Statesmanship and the Power of Being Brief
On November 19, 1863, Abraham Lincoln gave his Gettysburg Address. It took two minutes. Most of us know some of it – perhaps from memorizing it in school. Brevity can be powerful. When it captures the essence of the nation’s mood, challenges and hopes, the words last. In that skill, Lincoln was a master.
Do you recall these four sentences?
“The Depression is now having its full impact: too many Americans are out of work, banks are failing, and the national mood is grim. It’s understandable that so many Americans are concerned about their futures, that they don’t know what lies ahead. But that is holding us back from being able to confront our many problems. It’s not good to live this way, nor is it necessary.”
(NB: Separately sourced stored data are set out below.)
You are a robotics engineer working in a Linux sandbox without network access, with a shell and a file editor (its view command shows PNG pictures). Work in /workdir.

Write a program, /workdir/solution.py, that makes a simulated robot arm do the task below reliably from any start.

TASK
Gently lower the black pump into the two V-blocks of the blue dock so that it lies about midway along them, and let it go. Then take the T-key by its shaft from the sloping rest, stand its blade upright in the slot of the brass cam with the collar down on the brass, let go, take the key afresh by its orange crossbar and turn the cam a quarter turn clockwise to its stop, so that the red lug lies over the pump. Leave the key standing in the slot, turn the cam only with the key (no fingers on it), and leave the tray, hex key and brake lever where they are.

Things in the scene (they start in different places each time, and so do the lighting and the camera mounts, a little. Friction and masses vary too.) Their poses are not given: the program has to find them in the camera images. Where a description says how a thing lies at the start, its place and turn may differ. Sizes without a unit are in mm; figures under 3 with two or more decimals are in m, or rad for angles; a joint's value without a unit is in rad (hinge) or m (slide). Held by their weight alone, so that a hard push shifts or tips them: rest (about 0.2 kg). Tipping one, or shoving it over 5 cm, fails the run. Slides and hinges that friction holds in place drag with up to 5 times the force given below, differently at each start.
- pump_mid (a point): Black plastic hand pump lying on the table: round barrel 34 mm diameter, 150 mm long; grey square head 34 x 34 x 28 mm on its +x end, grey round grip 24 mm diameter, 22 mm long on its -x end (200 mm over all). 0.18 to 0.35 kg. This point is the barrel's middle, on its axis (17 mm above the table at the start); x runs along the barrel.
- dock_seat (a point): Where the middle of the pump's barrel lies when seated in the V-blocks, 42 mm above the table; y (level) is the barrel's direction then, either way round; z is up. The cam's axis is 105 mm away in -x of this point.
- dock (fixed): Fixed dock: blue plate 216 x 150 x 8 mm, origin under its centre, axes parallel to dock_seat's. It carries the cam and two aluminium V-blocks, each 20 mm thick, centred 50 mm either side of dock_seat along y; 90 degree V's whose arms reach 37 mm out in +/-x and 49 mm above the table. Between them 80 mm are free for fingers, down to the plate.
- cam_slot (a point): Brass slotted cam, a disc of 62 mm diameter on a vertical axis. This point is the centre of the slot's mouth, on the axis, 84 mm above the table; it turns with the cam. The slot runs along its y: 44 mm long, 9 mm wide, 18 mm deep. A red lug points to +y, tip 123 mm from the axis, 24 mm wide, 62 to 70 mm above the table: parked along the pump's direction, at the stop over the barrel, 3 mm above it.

If you don’t it’s because no one said them. Instead newly elected President Franklin Delano Roosevelt, on March 4, 1933, said: “the only thing we have to fear is fear itself” Generations later those ten words define him as a statesman and the determination he summoned to get us through the Great Depression.
“Our long national nightmare is over.”
“Ask not what your country can do for you, but what you can do for your country?”
Gerald Ford and John F. Kennedy, in their first presidential speeches, knew the power of short sentences as a statesmanship tool. Ford sought to help the nation move on from Nixon and Watergate and Kennedy sparked a new generation’s dedication to public service.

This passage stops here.